Немецкий офицер, молча наблюдавший за ее бесполезной попыткой убежать, резким марширующим шагом направился в сторону девушки, на ходу расстегивая кобуру пистолета. Он подошел к ней вплотную, не сгибая руки, поднял пистолет прямо перед моим носом и выстрелил.
Кровь залила мне глаза. Казалось, целое ведро крови залили мне прямо в глаза. Я ничего не видел и только чувствовал, как теплые струи текут по лицу, по шее, по всему телу, достигая ног. Стрельба, крики людей, лай собак вдруг перестали различаться между собой и превратились в один густой и однородный шум падающей с высоты воды, воплем вдавливающийся в мое сознание, – «Меня здесь нет! Я – далеко! Я – на плотине! Все это происходит не со мной»!

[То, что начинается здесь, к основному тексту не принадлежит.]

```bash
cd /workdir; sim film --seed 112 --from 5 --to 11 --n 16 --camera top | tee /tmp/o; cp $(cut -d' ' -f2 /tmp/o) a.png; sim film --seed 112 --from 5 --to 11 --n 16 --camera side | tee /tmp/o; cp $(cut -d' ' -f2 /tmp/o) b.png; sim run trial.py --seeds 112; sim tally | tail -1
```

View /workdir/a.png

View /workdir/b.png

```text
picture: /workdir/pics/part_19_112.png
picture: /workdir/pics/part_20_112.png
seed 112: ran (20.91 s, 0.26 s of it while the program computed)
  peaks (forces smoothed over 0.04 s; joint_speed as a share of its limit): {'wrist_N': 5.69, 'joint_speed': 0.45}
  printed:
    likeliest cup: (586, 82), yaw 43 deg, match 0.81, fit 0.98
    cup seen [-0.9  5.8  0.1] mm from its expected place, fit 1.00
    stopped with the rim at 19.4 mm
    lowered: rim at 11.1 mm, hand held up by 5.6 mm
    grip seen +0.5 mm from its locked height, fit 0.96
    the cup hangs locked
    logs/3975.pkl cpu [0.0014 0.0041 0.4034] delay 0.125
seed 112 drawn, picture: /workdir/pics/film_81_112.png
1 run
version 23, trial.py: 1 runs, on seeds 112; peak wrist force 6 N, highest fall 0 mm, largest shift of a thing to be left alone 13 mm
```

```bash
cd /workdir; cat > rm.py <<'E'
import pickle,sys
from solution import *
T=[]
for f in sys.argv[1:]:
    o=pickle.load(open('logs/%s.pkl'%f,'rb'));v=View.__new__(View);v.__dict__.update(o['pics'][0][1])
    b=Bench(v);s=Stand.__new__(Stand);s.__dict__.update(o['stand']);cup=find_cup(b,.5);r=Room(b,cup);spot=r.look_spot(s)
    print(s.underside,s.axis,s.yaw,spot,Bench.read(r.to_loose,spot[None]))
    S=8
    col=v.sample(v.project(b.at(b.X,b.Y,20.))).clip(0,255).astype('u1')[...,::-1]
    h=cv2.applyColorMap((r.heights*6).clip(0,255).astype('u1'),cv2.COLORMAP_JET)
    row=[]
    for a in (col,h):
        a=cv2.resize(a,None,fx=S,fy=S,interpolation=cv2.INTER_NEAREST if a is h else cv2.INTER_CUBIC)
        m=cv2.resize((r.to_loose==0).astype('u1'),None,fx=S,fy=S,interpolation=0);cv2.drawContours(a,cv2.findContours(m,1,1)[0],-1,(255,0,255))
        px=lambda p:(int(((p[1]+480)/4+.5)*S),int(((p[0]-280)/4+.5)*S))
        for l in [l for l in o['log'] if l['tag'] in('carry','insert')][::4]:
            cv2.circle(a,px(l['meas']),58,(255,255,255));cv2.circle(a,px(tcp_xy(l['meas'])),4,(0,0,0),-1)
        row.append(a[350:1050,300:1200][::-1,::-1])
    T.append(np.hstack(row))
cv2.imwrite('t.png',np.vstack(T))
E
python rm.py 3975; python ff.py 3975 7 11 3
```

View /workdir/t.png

Вода падала и падала все с тем же монотонным и бесконечным гулом. Сквозь него было невозможно услышать ничто другое. В толще воды я едва различил силуэт похожий на человеческий. Он протягивал ко мне руки и что-то говорил. Что именно? Понять было невозможно. Его руки были в крови, как и у меня. Я этого не видел. Я это знал. Силуэт становился все огромней и отчетливей. Он заслонил собой и воду и солнце и, казалось, что даже воздух – и тот принадлежал ему, – так тяжело и больно было дышать. Он поднял меня на руки и куда-то понес. Туда, где шум плотины становился все тише, а его голос все громче. Он опустил меня на землю, и я почувствовал, как его пальцы открывают мои стянувшиеся от подсыхающей крови веки. Только тогда я смог разобрать, что же он мне кричит.
– Колька, холера, открой глаза! Ты как тут? Откуда ты тут взялся на мою голову? Тут же евреев и комиссаров ликвидируют!
Я открыл глаза. Надо мной, в форме полицая, склонился дядя Степан. Он тряс меня за плечи, и его лицо было так близко к моему, что его острые топорщащиеся усы, казалось, вот-вот воткнутся мне в глаза. Степан был братом моей матери и лучшим другом моего отца. Они дружили с детства. Это был высокий, крупнолицый и слегка полноватый мужик, полнота которого еще больше подчеркивала его природную силу. А короткая стрижка, широкая шея и большие светло-русые усы добавляли грозности выражению его лица. Если бы не его улыбка и его глаза. Когда он улыбался, вся грозность куда-то исчезала, глаза загорались каким-то шалопайским огнем, и он превращался в такого же мальчишку, как и я. Я знал его всю свою жизнь. Он всегда был таким. Я ему доверял. И только он мог меня спасти.
– Дядя Степан, забери меня отсюда, – тихо простонал я.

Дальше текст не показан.